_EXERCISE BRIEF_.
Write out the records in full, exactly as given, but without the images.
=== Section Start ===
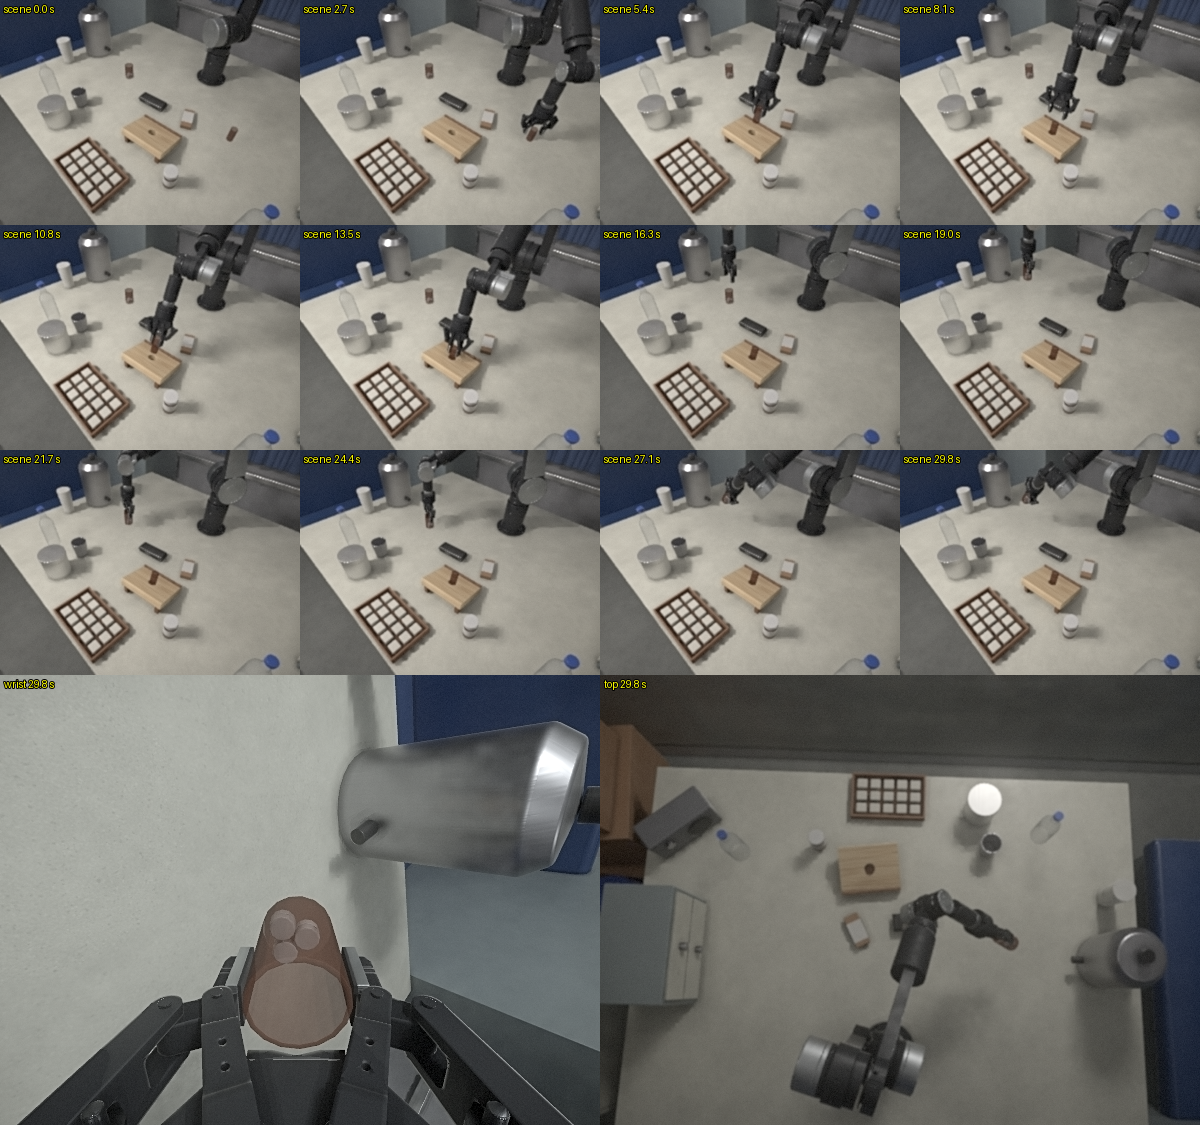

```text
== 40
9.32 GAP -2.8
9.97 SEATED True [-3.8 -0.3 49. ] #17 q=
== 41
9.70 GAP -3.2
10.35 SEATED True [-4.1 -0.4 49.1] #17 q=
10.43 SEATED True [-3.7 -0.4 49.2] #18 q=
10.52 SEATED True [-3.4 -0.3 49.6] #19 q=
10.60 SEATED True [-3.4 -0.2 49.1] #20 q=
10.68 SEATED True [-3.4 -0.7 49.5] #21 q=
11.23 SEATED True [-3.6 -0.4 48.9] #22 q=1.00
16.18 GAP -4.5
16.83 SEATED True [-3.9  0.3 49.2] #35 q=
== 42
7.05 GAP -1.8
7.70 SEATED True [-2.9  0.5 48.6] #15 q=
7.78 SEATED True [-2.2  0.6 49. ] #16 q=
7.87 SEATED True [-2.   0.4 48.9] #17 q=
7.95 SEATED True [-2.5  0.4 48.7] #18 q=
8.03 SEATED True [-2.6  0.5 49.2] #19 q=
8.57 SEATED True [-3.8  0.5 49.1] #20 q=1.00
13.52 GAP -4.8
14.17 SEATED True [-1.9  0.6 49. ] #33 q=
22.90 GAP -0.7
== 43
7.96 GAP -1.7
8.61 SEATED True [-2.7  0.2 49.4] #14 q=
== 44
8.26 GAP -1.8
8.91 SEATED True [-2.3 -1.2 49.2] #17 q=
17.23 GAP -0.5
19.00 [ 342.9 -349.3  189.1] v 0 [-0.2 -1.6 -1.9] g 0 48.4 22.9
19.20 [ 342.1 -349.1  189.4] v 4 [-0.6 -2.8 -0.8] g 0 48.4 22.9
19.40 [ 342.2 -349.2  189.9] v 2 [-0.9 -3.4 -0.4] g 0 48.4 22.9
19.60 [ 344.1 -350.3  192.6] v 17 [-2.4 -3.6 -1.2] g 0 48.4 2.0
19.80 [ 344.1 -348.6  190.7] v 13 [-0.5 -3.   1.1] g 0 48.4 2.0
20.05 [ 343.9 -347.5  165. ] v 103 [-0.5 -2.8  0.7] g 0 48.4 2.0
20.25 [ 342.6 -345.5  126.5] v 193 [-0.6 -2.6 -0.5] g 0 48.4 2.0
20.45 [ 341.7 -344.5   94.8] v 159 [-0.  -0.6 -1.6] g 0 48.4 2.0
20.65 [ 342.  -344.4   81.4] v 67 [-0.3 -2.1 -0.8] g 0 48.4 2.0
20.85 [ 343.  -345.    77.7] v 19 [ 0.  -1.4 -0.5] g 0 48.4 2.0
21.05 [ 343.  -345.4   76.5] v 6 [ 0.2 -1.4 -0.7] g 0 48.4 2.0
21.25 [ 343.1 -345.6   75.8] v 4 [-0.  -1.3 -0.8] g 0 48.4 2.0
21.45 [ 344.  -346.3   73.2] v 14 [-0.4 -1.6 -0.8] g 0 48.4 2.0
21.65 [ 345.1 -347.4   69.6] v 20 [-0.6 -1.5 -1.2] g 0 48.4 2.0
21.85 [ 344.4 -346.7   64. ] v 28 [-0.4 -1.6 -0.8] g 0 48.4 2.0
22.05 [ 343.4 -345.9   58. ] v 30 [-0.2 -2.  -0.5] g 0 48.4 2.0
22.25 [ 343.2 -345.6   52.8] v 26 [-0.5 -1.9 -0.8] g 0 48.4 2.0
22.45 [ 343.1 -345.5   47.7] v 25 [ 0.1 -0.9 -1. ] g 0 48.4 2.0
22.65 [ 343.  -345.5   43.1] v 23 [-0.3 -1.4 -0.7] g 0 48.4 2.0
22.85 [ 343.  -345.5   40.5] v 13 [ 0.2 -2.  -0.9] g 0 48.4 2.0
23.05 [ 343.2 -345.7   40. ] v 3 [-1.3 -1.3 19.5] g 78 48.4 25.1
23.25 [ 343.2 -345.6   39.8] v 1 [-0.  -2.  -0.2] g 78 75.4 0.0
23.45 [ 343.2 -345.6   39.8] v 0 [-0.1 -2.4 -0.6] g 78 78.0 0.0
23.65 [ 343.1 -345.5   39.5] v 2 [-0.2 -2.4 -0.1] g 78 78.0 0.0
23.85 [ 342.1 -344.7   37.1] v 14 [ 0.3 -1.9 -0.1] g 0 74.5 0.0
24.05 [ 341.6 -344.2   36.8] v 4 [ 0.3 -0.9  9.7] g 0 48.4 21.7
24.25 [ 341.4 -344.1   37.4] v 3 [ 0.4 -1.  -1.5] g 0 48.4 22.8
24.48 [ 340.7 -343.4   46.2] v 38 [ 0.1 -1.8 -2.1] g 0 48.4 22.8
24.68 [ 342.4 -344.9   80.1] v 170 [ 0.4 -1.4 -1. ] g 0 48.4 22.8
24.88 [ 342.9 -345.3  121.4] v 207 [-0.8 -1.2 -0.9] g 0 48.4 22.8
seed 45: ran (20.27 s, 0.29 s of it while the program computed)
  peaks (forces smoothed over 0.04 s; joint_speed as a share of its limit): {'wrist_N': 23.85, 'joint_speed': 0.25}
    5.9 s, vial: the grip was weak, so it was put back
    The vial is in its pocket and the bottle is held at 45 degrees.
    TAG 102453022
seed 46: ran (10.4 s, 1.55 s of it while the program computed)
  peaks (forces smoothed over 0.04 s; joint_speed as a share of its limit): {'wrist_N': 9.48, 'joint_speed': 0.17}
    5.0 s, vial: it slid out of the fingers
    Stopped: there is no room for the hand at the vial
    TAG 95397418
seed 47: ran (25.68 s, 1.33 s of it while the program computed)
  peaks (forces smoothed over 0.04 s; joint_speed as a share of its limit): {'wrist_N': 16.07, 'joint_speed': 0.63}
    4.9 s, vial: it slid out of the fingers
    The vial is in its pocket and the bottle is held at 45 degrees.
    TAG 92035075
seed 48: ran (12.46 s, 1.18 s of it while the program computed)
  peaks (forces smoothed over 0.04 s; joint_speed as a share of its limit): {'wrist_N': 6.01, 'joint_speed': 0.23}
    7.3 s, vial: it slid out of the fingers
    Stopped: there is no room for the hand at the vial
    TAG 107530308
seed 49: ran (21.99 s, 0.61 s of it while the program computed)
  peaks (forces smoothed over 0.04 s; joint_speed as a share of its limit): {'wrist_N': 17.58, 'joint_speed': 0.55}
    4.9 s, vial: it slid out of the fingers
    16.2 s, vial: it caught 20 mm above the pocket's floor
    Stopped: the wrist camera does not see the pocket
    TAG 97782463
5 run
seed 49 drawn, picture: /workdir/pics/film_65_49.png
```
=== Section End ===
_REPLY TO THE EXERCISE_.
```text
== 40
9.32 GAP -2.8
9.97 SEATED True [-3.8 -0.3 49. ] #17 q=
== 41
9.70 GAP -3.2
10.35 SEATED True [-4.1 -0.4 49.1] #17 q=
10.43 SEATED True [-3.7 -0.4 49.2] #18 q=
10.52 SEATED True [-3.4 -0.3 49.6] #19 q=
10.60 SEATED True [-3.4 -0.2 49.1] #20 q=
10.68 SEATED True [-3.4 -0.7 49.5] #21 q=
11.23 SEATED True [-3.6 -0.4 48.9] #22 q=1.00
16.18 GAP -4.5
16.83 SEATED True [-3.9  0.3 49.2] #35 q=
== 42
7.05 GAP -1.8
7.70 SEATED True [-2.9  0.5 48.6] #15 q=
7.78 SEATED True [-2.2  0.6 49. ] #16 q=
7.87 SEATED True [-2.   0.4 48.9] #17 q=
7.95 SEATED True [-2.5  0.4 48.7] #18 q=
8.03 SEATED True [-2.6  0.5 49.2] #19 q=
8.57 SEATED True [-3.8  0.5 49.1] #20 q=1.00
13.52 GAP -4.8
14.17 SEATED True [-1.9  0.6 49. ] #33 q=
22.90 GAP -0.7
== 43
7.96 GAP -1.7
8.61 SEATED True [-2.7  0.2 49.4] #14 q=
== 44
8.26 GAP -1.8
8.91 SEATED True [-2.3 -1.2 49.2] #17 q=
17.23 GAP -0.5
19.00 [ 342.9 -349.3  189.1] v 0 [-0.2 -1.6 -1.9] g 0 48.4 22.9
19.20 [ 342.1 -349.1  189.4] v 4 [-0.6 -2.8 -0.8] g 0 48.4 22.9
19.40 [ 342.2 -349.2  189.9] v 2 [-0.9 -3.4 -0.4] g 0 48.4 22.9
19.60 [ 344.1 -350.3  192.6] v 17 [-2.4 -3.6 -1.2] g 0 48.4 2.0
19.80 [ 344.1 -348.6  190.7] v 13 [-0.5 -3.   1.1] g 0 48.4 2.0
20.05 [ 343.9 -347.5  165. ] v 103 [-0.5 -2.8  0.7] g 0 48.4 2.0
20.25 [ 342.6 -345.5  126.5] v 193 [-0.6 -2.6 -0.5] g 0 48.4 2.0
20.45 [ 341.7 -344.5   94.8] v 159 [-0.  -0.6 -1.6] g 0 48.4 2.0
20.65 [ 342.  -344.4   81.4] v 67 [-0.3 -2.1 -0.8] g 0 48.4 2.0
20.85 [ 343.  -345.    77.7] v 19 [ 0.  -1.4 -0.5] g 0 48.4 2.0
21.05 [ 343.  -345.4   76.5] v 6 [ 0.2 -1.4 -0.7] g 0 48.4 2.0
21.25 [ 343.1 -345.6   75.8] v 4 [-0.  -1.3 -0.8] g 0 48.4 2.0
21.45 [ 344.  -346.3   73.2] v 14 [-0.4 -1.6 -0.8] g 0 48.4 2.0
21.65 [ 345.1 -347.4   69.6] v 20 [-0.6 -1.5 -1.2] g 0 48.4 2.0
21.85 [ 344.4 -346.7   64. ] v 28 [-0.4 -1.6 -0.8] g 0 48.4 2.0
22.05 [ 343.4 -345.9   58. ] v 30 [-0.2 -2.  -0.5] g 0 48.4 2.0
22.25 [ 343.2 -345.6   52.8] v 26 [-0.5 -1.9 -0.8] g 0 48.4 2.0
22.45 [ 343.1 -345.5   47.7] v 25 [ 0.1 -0.9 -1. ] g 0 48.4 2.0
22.65 [ 343.  -345.5   43.1] v 23 [-0.3 -1.4 -0.7] g 0 48.4 2.0
22.85 [ 343.  -345.5   40.5] v 13 [ 0.2 -2.  -0.9] g 0 48.4 2.0
23.05 [ 343.2 -345.7   40. ] v 3 [-1.3 -1.3 19.5] g 78 48.4 25.1
23.25 [ 343.2 -345.6   39.8] v 1 [-0.  -2.  -0.2] g 78 75.4 0.0
23.45 [ 343.2 -345.6   39.8] v 0 [-0.1 -2.4 -0.6] g 78 78.0 0.0
23.65 [ 343.1 -345.5   39.5] v 2 [-0.2 -2.4 -0.1] g 78 78.0 0.0
23.85 [ 342.1 -344.7   37.1] v 14 [ 0.3 -1.9 -0.1] g 0 74.5 0.0
24.05 [ 341.6 -344.2   36.8] v 4 [ 0.3 -0.9  9.7] g 0 48.4 21.7
24.25 [ 341.4 -344.1   37.4] v 3 [ 0.4 -1.  -1.5] g 0 48.4 22.8
24.48 [ 340.7 -343.4   46.2] v 38 [ 0.1 -1.8 -2.1] g 0 48.4 22.8
24.68 [ 342.4 -344.9   80.1] v 170 [ 0.4 -1.4 -1. ] g 0 48.4 22.8
24.88 [ 342.9 -345.3  121.4] v 207 [-0.8 -1.2 -0.9] g 0 48.4 22.8
seed 45: ran (20.27 s, 0.29 s of it while the program computed)
  peaks (forces smoothed over 0.04 s; joint_speed as a share of its limit): {'wrist_N': 23.85, 'joint_speed': 0.25}
    5.9 s, vial: the grip was weak, so it was put back
    The vial is in its pocket and the bottle is held at 45 degrees.
    TAG 102453022
seed 46: ran (10.4 s, 1.55 s of it while the program computed)
  peaks (forces smoothed over 0.04 s; joint_speed as a share of its limit): {'wrist_N': 9.48, 'joint_speed': 0.17}
    5.0 s, vial: it slid out of the fingers
    Stopped: there is no room for the hand at the vial
    TAG 95397418
seed 47: ran (25.68 s, 1.33 s of it while the program computed)
  peaks (forces smoothed over 0.04 s; joint_speed as a share of its limit): {'wrist_N': 16.07, 'joint_speed': 0.63}
    4.9 s, vial: it slid out of the fingers
    The vial is in its pocket and the bottle is held at 45 degrees.
    TAG 92035075
seed 48: ran (12.46 s, 1.18 s of it while the program computed)
  peaks (forces smoothed over 0.04 s; joint_speed as a share of its limit): {'wrist_N': 6.01, 'joint_speed': 0.23}
    7.3 s, vial: it slid out of the fingers
    Stopped: there is no room for the hand at the vial
    TAG 107530308
seed 49: ran (21.99 s, 0.61 s of it while the program computed)
  peaks (forces smoothed over 0.04 s; joint_speed as a share of its limit): {'wrist_N': 17.58, 'joint_speed': 0.55}
    4.9 s, vial: it slid out of the fingers
    16.2 s, vial: it caught 20 mm above the pocket's floor
    Stopped: the wrist camera does not see the pocket
    TAG 97782463
5 run
seed 49 drawn, picture: /workdir/pics/film_65_49.png
```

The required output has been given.